Если притвориться, будто они все еще могут обсуждать важные для них обоих вопросы, не придется обдумывать хотя бы одного: свою роль в ее упадке. Несмотря на заверения врача, Струлович знал, что сделал жизнь Кей невыносимой. Виною тому не только вечные ссоры с Беатрис. Виною тому он сам – кто он такой, что собой представляет, во что верит сегодня и не верит завтра, его воспаленное еврейство, которое то вспыхивает, то затухает, но всегда создает неудобства, словно полоумный жилец, нарушающий покой домашнего уклада.

Когда Струлович женился во второй раз, отец снова принял его в лоно народа Израиля. Однако Кей была еврейкой только на толщину ногтей – не то что Струлович, который оставался евреем, даже когда не считал себя таковым. Она преподавала религиоведение в светском колледже – уважение к чужим верованиям, уважение к себе, к своему телу, к окружению. Так уж получилось, что она такая, а они другие. Вот и все. Кей не вздрагивала, когда встречала на улице араба. Не вздрагивала она и при виде хасида. Ее не окружали со всех сторон враждебные последователи чужой веры и фанатичные приверженцы своей. Строго говоря, Кей вообще не исповедовала никакой веры. Струлович, или Струло, как она его называла, тоже – по крайней мере, так он утверждал. И, возможно, был прав. То, что он исповедовал, превосходило по силе любую веру, с которой доводилось сталкиваться Кей, и напоминало скорее безумие, лихорадку. Если бы ей пришлось читать об этом курс, она бы назвала его «иудеофрения».

Курс иудеофрении для студентов второго года обучения.

– Ошибаешься, – говорил Струлович. – Мне просто все равно.

Но даже его безразличие больше напоминало горячку. Он не ходил в синагогу, чтобы не раздражаться, однако все равно раздражался.

– Только посмотри на них! – негодовал Струлович, проезжая мимо синагоги субботним утром. – Пришли в своих чертовых ермолках! Каждую неделю – ходят и ходят! Неужели никогда не забывают? Неужели у них других забот нет?

– Оставь их в покое, – отвечала Кей. – Ты не хочешь ходить в шул[54], они хотят. Это их выбор. Какое тебе дело?

– Совершенно никакого.

– Тогда почему ругаешься?

– Потому что они молятся.

– И что?

– Быть евреем не значит только молиться.

– Для тебя – нет. Для меня – нет. Для них – да.

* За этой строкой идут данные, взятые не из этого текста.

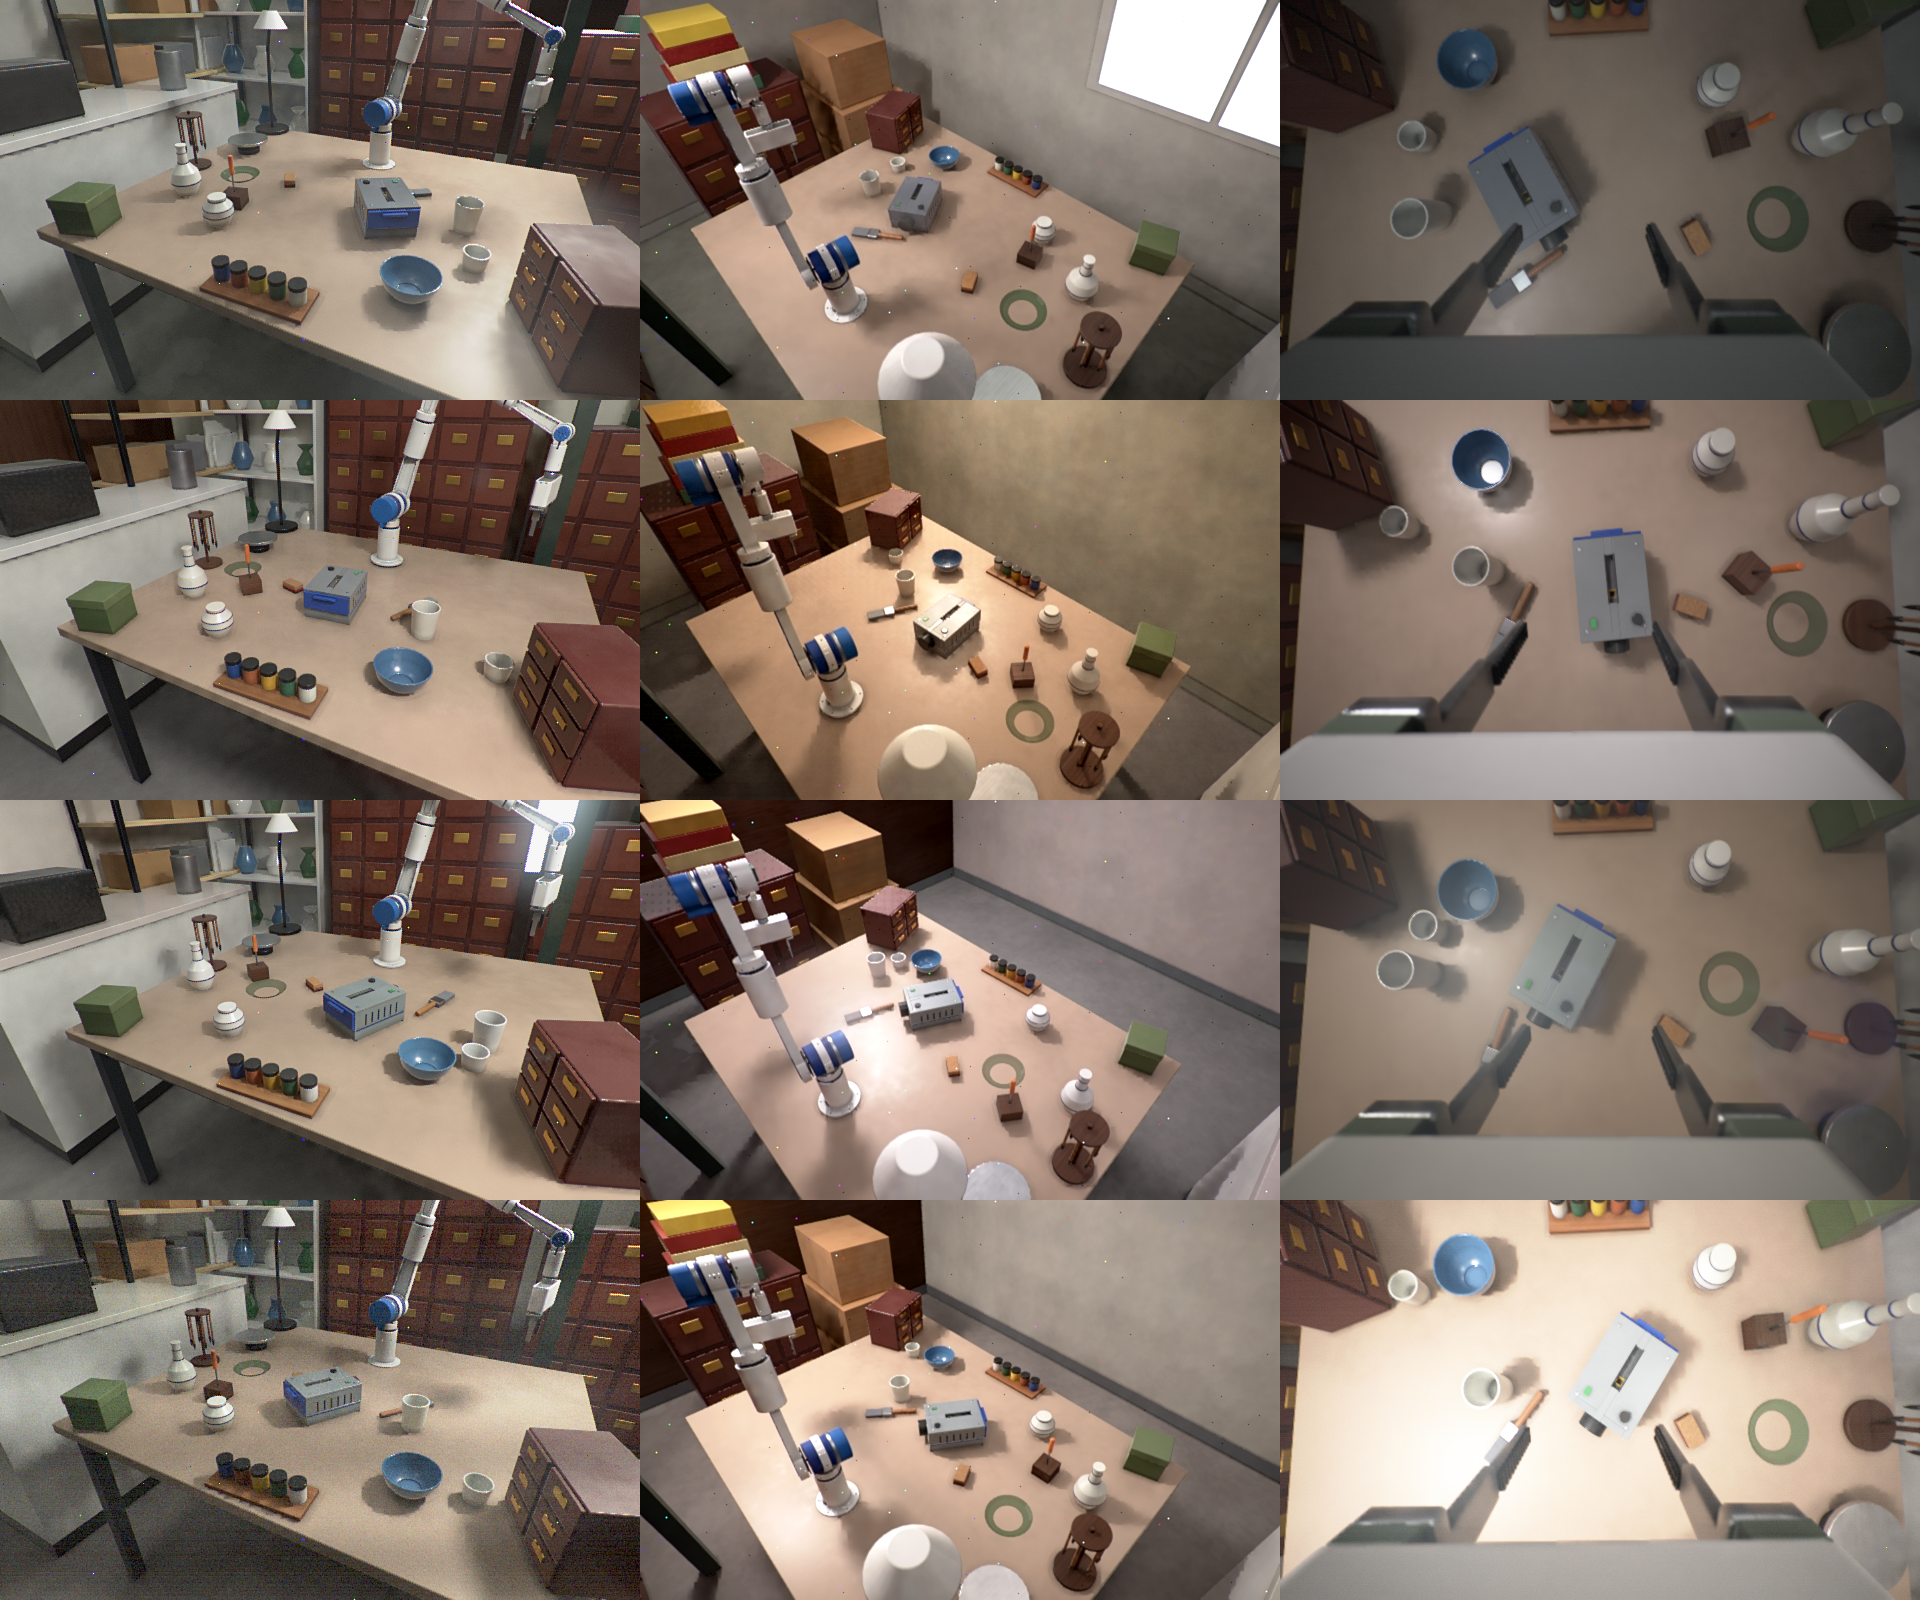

– «Для меня – нет, для них – да»! – кричал в ответ Струлович. – Кей, это не по-еврейски! Так говорят христиане. Наш народ ценит А больше, чем Б, потому что А верно, а Б ложно. Вот что называется этикой. Вот чем мы славимся. «Для меня – нет, значит, для них тоже нет!»

– Струло, почему тебя так волнует, что по-еврейски, а что нет?

– Ни капельки не волнует. Плевать я хотел на всех евреев вместе взятых.

На следующий день он швырял в мусорную корзину выпуск «Гардиан» и кричал, что евреи на грани уничтожения, а виной тому – газета «Гардиан».

В ответ Кей удивлялась, почему он не уехал в Израиль и не вступил в Международную организацию по сотрудничеству в увековечивании и изучении Холокоста.

– Израиль? При чем тут Израиль?

– Я думала, ты сионист.

– Я? Сионист? Ты с ума сошла!

– Тогда зачем сжигать «Гардиан»?

– Я не сжигаю, а выбрасываю. Странно, что ты сказала «сжигать». Оговорка по Фрейду. Тебе вспомнились крематории. Вот что делает чтение «Гардиан».

– С чего бы мне вспоминать о крематориях, читая «Гардиан»?